Ibadah haji dan qurban merupakan personifikasi dari perjalanan hidup seorang hamba Allah yang bernama Ibrahim a.s. Nabi Ibrahim merupakan sosok manusia super, sebagai aktor yang dipilih Allah untuk menunjukan kepada umat manusia betapa dahsyatnya kekuasaan Allah. Apapun yang Allah kehendaki niscaya akan terjadi. Bahkan apa yang tidak kita pikirkan, tidak terjangkau oleh akal kita, itu bisa saja terjadi manakala Allah menghendaki.

Nabi Ibrahim dikenal sebagai sosok manusia yang jenius, namun beliau sendiri ketika menghadapi peristiwa atau perintah Allah, jeniusnya itu seolah-olah hilang, mengapa? Karena ukuran kejeniusan kita tentu sebatas akal yang bersifat empirik. Oleh sebab itu, peristiwa-peristiwa yang diabadikan dalam ibadah haji merupakan peristiwa-peristiwa yang betul-betul dialami oleh Ibrahim a.s. Diantara peristiwa yang dialami oleh nabi Ibrahim adalah perintah Allah untuk meninggalkan istrinya yang baru melahirkan seorang bayi laki-laki, yang justru didambakannya. Di tengah gurun sahara yang kering kerontang dan tidak ada sanak saudara yang menemaninya, Allah menguji Ibrahim dengan perintah yang dirasakan oleh Ibrahim sangat berat. Peristiwa yang kedua adalah perintah Allah untuk menyembelih putra kesayangannya yaitu Ismail a.s. Dua peristiwa ini, kalau kita ukur secara akal tentu tidak masuk akal dan diberikan kepada Ibrahim yang dikenal sebagai orang yang super dalam intelektualnya. Karena kekuasaan Allah itulah, Ibrahim yakin bahwa Allah tidak mungkin akan menyengsarakan hambaNya walaupun dia diperintah dan menurut ukurannya tidak akan mungkin bisa dilakukan. Dengan dilandasi keimanan dan keyakinan, Ibrahim melaksanakan semua tugas dari Allah itu dengan sempurna. Memang tidak mudah menjalankan dua perintah itu, sehingga Ibrahim sendiri mengalami rasa gelisah, cemas, khawatir sebagaimana layaknya manusia yang sering dihinggapi rasa cemas dan gelisah dalam menghadapi persoalan.
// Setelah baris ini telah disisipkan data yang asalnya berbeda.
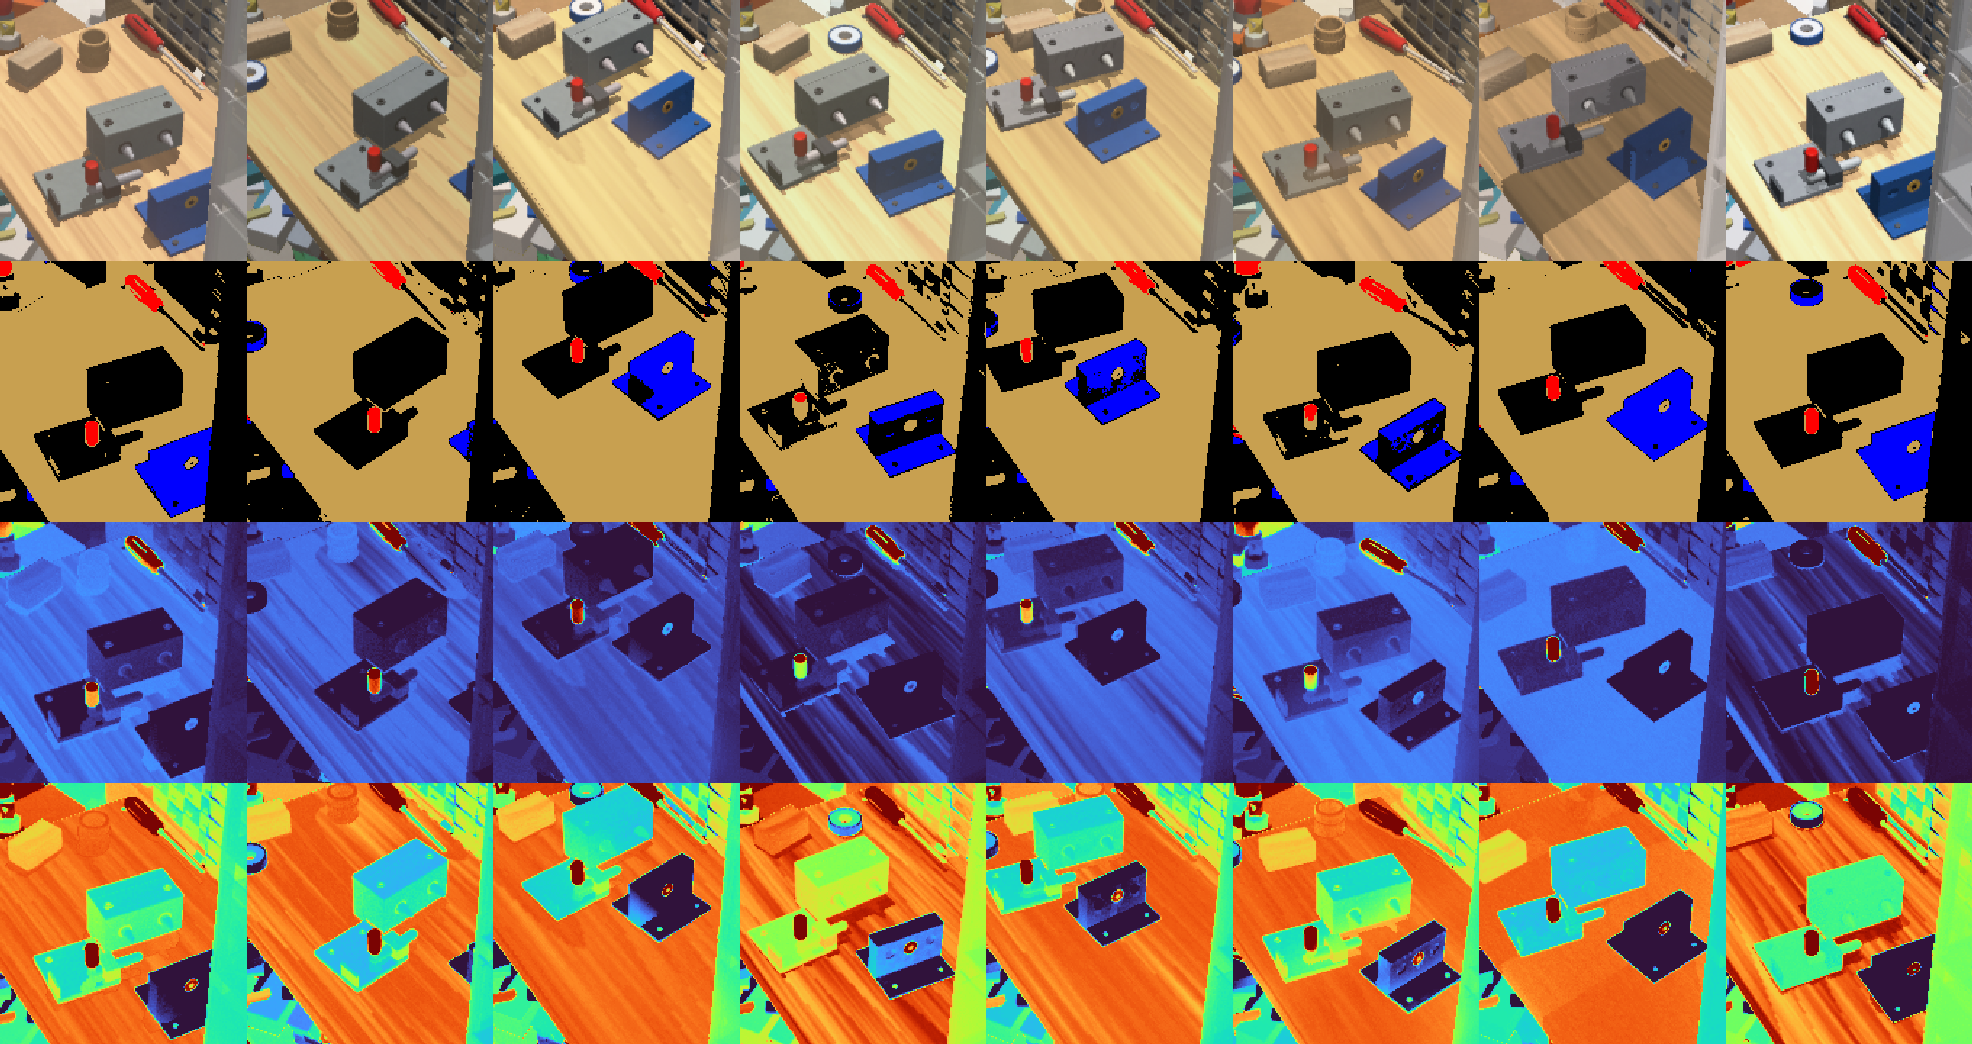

Kita semua manusia pasti pernah mengalami rasa gelisah, cemas, khawatir, bahkan boleh jadi pesimis dan frustasi. Mengapa hal ini menimpa umat manusia? Kita tidak perlu heran, karena Allah berfirman, bahwa manusia diciptakan dalam keluh kesah “Sesungguhnya manusia diciptakan bersifat keluh kesah lagi kikir. Apabila ia ditimpa kesusahan, ia berkeluh kesah. Apabila ia mendapat kebaikan, ia amat kikir, kecuali orang-orang yang mengerjakan shalat, yang tetap mengerjakan shalatnya”.

Keluhan atau rasa gelisah, rasa cemas bukan hanya dialami oleh manusia-manusia biasa, para Nabi dan Rasul pun mengalami rasa cemas dan gelisah, bahkan beberapa kasus di ujung hayatnya atau di akhir hayatnya beberapa nabi menyampaikan rasa gelisah dan cemas. Namun persoalannya apa yang digelisahkan dan dicemaskan oleh para nabiyullah itu? Mari kita simak peristiwa yang menimpa nabi Adam a.s. Beliau pernah cemas dan gelisah, yang kemudian diabadikan dalam Al-Quran. Kecemasan beliau karena merasa telah melanggar hukum Allah, telah melakukan kesalahan yaitu melanggar larangan Allah dan Allah pisahkan dengan istrinya. Menurut keterangan-keterangan yang pernah kami baca, Siti Hawa di daerah India dan nabi Adam sendiri di daerah Palestin, kemudian Allah pertemukan di Jabar Rahmah. Ketika mereka dipisahkan karena melanggar ketentuan Allah, nabi Adam memohon ampun kepada Allah dan dia gelisah dengan mengucapkan doa yang kemudian diabadikan di dalam Al Quran dan sering kita baca “Ya Allah , kami telah mendholimi pada diri kami sendiri, jika tidak Engkau ampuni kami dan merahmati kami tentulah kami menjadi orang yang rugi”. Kegelisahan yang disampaikan Adam itu sebagai bentuk penyesalan terhadap dosa yang telah dia lakukan, dan dia gelisah karena takut tobatnya tidak diterima oleh Allah SWT. Itu salah satu bentuk kegelisahan yang dialami oleh nabi Adam a.s.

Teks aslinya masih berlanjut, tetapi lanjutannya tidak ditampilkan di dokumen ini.